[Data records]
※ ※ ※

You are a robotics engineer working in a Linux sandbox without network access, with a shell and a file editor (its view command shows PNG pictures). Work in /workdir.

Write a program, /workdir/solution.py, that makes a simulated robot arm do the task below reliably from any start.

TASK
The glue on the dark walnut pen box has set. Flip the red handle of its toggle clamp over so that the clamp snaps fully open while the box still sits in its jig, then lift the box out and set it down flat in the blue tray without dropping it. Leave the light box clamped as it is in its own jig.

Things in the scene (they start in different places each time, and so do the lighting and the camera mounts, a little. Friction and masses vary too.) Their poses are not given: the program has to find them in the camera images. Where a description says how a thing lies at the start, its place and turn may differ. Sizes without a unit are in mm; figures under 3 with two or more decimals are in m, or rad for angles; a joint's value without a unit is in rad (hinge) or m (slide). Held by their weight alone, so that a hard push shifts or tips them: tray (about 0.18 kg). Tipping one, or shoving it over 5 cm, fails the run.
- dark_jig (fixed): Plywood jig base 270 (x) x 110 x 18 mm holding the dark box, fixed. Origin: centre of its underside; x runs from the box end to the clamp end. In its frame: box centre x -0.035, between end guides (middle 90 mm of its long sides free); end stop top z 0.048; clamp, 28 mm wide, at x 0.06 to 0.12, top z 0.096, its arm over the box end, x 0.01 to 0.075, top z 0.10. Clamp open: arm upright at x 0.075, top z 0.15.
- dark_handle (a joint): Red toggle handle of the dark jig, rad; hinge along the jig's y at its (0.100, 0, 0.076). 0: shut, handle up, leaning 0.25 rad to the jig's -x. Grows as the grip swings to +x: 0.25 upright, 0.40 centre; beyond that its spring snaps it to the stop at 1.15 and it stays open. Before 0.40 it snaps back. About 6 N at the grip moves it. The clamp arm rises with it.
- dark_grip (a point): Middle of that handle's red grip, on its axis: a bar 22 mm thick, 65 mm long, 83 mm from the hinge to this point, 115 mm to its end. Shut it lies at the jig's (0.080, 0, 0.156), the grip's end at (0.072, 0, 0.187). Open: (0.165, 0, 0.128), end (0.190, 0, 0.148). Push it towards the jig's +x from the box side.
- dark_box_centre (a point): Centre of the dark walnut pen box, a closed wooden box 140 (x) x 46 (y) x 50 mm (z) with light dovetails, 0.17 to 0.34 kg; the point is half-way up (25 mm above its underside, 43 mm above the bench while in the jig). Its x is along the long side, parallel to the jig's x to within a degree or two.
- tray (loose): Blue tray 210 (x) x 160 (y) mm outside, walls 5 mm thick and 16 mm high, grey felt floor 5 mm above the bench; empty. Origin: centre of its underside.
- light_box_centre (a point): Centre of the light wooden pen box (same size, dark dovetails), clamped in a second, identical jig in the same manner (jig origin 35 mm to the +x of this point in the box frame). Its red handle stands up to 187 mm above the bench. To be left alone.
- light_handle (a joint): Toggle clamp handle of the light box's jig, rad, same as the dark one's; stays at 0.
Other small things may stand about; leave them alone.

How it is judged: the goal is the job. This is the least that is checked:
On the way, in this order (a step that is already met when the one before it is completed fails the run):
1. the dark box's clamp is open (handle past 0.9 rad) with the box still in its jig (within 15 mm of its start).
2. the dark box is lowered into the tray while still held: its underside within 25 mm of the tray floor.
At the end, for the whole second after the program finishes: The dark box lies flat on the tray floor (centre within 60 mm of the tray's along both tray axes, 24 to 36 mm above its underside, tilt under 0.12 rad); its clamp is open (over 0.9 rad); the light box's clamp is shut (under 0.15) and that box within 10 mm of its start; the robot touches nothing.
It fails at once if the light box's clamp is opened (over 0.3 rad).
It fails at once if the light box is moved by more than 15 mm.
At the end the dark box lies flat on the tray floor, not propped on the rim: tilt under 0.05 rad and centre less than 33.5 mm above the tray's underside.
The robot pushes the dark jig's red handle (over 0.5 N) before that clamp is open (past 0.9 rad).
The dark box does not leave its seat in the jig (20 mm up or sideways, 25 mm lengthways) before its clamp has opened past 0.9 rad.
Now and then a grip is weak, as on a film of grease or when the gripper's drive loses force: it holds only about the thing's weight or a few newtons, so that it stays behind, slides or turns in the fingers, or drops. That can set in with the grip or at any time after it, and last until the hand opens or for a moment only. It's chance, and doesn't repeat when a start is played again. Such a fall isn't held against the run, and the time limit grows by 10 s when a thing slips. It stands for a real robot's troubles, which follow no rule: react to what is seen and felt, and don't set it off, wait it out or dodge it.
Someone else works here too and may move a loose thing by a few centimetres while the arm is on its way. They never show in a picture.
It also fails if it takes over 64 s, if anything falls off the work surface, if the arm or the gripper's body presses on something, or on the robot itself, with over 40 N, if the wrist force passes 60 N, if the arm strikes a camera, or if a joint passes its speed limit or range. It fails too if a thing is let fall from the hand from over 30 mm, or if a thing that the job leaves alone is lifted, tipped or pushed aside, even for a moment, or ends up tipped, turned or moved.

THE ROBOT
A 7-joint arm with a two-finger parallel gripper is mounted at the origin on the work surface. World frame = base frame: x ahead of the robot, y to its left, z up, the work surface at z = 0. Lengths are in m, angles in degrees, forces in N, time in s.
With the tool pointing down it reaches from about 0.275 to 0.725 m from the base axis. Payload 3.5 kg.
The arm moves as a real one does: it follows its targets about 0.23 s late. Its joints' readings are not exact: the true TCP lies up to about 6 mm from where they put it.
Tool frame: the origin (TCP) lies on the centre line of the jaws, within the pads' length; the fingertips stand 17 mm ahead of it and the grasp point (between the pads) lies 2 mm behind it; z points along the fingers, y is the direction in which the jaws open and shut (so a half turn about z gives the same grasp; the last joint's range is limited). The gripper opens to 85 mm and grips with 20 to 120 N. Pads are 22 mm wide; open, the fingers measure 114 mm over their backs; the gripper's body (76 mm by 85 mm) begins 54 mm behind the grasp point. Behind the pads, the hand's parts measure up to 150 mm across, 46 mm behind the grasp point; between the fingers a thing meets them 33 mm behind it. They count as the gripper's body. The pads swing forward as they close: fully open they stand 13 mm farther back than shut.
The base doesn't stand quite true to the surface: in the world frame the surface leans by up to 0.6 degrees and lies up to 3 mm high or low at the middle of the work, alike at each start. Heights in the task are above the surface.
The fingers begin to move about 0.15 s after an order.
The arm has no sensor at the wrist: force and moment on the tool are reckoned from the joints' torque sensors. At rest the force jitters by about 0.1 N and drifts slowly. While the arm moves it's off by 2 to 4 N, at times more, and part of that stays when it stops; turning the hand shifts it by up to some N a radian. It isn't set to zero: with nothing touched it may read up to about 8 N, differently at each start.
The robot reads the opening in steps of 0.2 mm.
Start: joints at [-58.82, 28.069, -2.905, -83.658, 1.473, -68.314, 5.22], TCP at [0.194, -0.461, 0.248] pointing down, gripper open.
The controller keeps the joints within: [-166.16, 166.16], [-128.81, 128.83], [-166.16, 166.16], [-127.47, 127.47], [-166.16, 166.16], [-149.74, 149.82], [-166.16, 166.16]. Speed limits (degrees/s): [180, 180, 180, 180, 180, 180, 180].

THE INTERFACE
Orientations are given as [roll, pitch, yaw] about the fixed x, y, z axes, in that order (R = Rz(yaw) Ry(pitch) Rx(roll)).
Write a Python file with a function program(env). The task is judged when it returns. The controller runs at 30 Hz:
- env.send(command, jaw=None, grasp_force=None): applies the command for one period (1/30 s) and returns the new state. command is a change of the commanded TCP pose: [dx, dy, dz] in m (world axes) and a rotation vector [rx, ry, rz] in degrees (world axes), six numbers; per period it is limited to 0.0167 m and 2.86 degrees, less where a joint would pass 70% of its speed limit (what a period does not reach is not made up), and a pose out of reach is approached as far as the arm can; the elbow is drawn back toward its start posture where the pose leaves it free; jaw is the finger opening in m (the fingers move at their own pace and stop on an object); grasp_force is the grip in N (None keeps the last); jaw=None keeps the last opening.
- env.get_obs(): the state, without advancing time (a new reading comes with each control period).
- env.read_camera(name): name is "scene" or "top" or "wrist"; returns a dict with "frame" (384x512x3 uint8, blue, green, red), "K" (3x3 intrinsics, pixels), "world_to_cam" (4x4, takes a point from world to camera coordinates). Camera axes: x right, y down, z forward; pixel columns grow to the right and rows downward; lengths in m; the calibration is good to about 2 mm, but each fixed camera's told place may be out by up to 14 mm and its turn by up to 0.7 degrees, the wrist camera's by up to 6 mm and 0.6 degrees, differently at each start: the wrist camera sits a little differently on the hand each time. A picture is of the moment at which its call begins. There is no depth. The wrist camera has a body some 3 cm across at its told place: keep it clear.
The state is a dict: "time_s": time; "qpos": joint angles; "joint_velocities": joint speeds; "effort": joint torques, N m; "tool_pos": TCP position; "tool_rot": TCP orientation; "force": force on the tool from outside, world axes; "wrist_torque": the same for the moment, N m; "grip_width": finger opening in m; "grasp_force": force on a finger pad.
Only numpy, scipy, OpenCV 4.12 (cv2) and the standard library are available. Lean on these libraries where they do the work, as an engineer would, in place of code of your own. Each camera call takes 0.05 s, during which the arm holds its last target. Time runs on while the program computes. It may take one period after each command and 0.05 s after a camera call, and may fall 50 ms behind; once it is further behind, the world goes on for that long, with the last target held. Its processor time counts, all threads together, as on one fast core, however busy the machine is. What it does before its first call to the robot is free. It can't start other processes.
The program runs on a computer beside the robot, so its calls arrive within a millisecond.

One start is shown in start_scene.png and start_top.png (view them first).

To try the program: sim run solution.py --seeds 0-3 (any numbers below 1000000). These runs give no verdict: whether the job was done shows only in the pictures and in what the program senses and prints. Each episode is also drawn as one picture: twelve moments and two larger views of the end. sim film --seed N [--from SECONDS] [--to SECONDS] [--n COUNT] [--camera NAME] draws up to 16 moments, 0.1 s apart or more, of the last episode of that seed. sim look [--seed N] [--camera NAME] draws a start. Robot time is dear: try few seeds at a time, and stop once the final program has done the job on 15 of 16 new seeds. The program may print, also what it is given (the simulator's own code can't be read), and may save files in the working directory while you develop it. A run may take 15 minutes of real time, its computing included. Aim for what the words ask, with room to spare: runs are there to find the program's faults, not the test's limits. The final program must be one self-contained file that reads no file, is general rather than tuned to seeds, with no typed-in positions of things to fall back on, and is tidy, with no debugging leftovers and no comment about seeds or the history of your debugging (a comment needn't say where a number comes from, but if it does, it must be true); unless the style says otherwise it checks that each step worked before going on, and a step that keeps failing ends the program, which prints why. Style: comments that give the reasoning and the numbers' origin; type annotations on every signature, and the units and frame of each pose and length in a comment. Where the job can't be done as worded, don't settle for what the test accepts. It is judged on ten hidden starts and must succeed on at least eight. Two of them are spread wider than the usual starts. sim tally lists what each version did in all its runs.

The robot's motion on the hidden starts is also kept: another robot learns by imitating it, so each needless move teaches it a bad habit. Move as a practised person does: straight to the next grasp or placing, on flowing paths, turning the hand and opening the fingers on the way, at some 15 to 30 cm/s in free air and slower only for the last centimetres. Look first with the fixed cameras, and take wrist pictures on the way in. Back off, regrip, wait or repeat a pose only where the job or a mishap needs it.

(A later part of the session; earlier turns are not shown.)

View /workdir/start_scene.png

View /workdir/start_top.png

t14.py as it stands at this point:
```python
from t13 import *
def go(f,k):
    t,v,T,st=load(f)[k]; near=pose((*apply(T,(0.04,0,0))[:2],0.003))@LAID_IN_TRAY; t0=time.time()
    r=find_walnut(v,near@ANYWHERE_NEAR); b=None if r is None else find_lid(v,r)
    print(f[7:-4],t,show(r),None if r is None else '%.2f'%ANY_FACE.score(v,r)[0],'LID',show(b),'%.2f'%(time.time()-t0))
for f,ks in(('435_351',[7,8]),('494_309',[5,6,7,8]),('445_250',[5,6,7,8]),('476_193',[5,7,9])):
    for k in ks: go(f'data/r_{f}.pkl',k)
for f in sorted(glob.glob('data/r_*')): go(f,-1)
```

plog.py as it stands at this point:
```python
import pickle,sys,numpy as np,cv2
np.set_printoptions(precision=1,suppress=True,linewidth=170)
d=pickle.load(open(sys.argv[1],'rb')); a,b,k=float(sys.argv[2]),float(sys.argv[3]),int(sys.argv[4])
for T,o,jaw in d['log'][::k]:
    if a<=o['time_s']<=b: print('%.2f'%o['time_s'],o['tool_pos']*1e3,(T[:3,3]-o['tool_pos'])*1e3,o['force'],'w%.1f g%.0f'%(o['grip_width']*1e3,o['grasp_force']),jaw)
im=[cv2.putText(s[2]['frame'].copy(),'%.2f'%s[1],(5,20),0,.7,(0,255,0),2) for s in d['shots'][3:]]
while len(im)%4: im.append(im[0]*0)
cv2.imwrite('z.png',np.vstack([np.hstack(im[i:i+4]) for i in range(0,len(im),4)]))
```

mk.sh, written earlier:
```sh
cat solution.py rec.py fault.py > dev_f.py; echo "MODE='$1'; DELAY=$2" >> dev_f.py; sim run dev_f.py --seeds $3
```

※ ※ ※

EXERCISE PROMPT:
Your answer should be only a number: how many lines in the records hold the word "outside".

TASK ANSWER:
2